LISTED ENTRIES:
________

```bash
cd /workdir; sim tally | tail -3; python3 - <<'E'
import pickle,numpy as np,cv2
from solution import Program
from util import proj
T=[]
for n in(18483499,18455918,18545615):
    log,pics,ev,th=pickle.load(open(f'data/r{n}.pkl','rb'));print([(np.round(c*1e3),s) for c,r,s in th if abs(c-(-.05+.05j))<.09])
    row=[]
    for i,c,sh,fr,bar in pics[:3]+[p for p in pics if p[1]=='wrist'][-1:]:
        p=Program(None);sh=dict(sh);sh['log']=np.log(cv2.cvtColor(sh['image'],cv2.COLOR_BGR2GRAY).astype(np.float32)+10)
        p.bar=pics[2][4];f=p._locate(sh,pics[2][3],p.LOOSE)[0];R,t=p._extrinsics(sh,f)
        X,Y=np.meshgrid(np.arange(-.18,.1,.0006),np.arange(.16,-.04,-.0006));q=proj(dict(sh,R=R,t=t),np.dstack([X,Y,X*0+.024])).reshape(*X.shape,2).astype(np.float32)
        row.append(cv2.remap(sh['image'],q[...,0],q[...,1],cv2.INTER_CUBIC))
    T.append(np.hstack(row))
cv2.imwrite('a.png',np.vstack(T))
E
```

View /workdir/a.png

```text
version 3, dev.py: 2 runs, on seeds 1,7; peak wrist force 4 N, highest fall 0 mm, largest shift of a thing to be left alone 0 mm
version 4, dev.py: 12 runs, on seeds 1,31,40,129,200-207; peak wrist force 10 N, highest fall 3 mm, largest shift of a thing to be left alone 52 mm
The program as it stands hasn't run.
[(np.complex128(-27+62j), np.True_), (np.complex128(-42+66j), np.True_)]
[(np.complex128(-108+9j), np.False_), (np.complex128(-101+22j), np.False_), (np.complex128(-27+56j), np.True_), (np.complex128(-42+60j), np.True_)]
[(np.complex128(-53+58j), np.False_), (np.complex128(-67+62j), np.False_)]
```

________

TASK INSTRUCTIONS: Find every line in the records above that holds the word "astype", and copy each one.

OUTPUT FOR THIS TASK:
        p=Program(None);sh=dict(sh);sh['log']=np.log(cv2.cvtColor(sh['image'],cv2.COLOR_BGR2GRAY).astype(np.float32)+10)
        X,Y=np.meshgrid(np.arange(-.18,.1,.0006),np.arange(.16,-.04,-.0006));q=proj(dict(sh,R=R,t=t),np.dstack([X,Y,X*0+.024])).reshape(*X.shape,2).astype(np.float32)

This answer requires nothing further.